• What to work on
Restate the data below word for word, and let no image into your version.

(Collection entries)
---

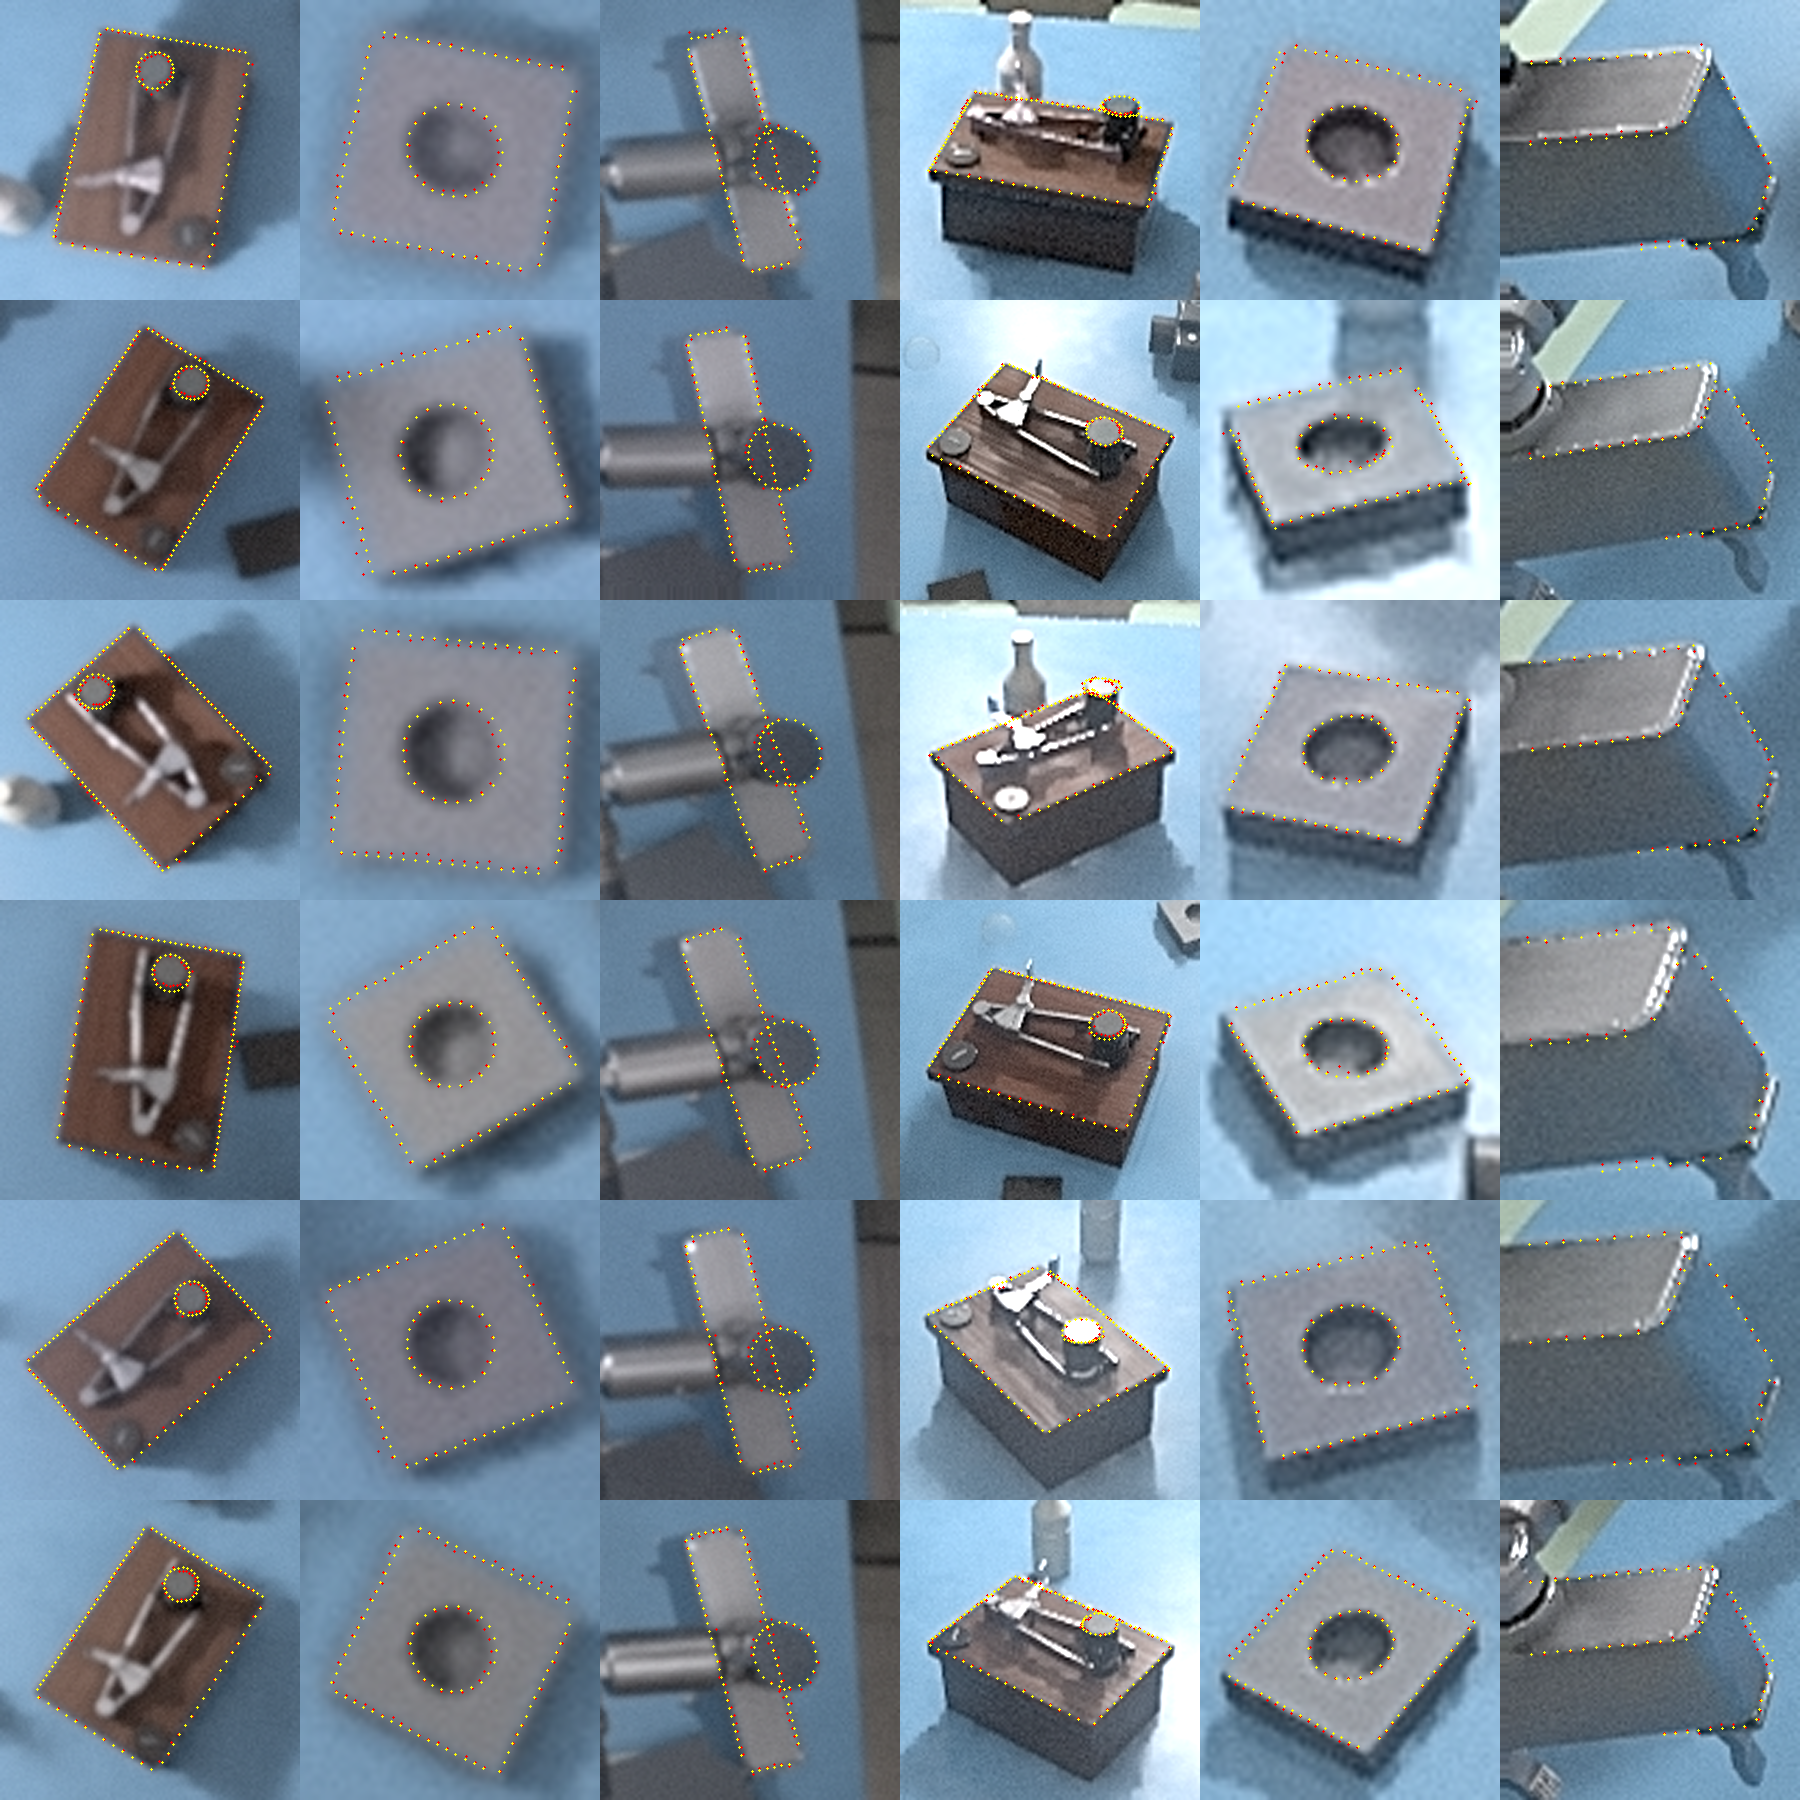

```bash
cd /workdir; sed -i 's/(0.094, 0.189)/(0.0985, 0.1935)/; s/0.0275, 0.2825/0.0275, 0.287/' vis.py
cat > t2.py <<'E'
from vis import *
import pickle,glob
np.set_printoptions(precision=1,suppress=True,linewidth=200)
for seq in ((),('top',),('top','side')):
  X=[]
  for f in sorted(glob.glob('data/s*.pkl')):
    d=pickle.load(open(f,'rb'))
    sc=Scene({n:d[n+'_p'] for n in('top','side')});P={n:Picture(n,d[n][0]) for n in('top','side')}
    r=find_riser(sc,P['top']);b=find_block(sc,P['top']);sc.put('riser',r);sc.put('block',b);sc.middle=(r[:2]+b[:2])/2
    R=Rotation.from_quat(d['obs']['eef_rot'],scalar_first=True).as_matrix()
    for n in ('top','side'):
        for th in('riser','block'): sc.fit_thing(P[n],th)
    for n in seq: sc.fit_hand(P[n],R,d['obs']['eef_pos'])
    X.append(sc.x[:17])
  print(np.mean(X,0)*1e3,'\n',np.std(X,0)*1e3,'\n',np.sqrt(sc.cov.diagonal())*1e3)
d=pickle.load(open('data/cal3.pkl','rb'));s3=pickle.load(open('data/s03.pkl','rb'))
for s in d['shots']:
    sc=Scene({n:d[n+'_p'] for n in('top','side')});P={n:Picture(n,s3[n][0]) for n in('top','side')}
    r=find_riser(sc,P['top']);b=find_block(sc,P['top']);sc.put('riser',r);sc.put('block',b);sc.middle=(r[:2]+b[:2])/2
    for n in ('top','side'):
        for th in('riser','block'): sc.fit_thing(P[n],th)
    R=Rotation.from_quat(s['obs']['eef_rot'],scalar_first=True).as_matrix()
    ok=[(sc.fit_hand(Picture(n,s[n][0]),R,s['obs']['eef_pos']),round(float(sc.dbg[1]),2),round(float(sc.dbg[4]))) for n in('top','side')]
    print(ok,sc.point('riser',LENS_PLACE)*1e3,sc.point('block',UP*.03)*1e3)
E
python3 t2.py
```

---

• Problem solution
```bash
cd /workdir; sed -i 's/(0.094, 0.189)/(0.0985, 0.1935)/; s/0.0275, 0.2825/0.0275, 0.287/' vis.py
cat > t2.py <<'E'
from vis import *
import pickle,glob
np.set_printoptions(precision=1,suppress=True,linewidth=200)
for seq in ((),('top',),('top','side')):
  X=[]
  for f in sorted(glob.glob('data/s*.pkl')):
    d=pickle.load(open(f,'rb'))
    sc=Scene({n:d[n+'_p'] for n in('top','side')});P={n:Picture(n,d[n][0]) for n in('top','side')}
    r=find_riser(sc,P['top']);b=find_block(sc,P['top']);sc.put('riser',r);sc.put('block',b);sc.middle=(r[:2]+b[:2])/2
    R=Rotation.from_quat(d['obs']['eef_rot'],scalar_first=True).as_matrix()
    for n in ('top','side'):
        for th in('riser','block'): sc.fit_thing(P[n],th)
    for n in seq: sc.fit_hand(P[n],R,d['obs']['eef_pos'])
    X.append(sc.x[:17])
  print(np.mean(X,0)*1e3,'\n',np.std(X,0)*1e3,'\n',np.sqrt(sc.cov.diagonal())*1e3)
d=pickle.load(open('data/cal3.pkl','rb'));s3=pickle.load(open('data/s03.pkl','rb'))
for s in d['shots']:
    sc=Scene({n:d[n+'_p'] for n in('top','side')});P={n:Picture(n,s3[n][0]) for n in('top','side')}
    r=find_riser(sc,P['top']);b=find_block(sc,P['top']);sc.put('riser',r);sc.put('block',b);sc.middle=(r[:2]+b[:2])/2
    for n in ('top','side'):
        for th in('riser','block'): sc.fit_thing(P[n],th)
    R=Rotation.from_quat(s['obs']['eef_rot'],scalar_first=True).as_matrix()
    ok=[(sc.fit_hand(Picture(n,s[n][0]),R,s['obs']['eef_pos']),round(float(sc.dbg[1]),2),round(float(sc.dbg[4]))) for n in('top','side')]
    print(ok,sc.point('riser',LENS_PLACE)*1e3,sc.point('block',UP*.03)*1e3)
E
python3 t2.py
```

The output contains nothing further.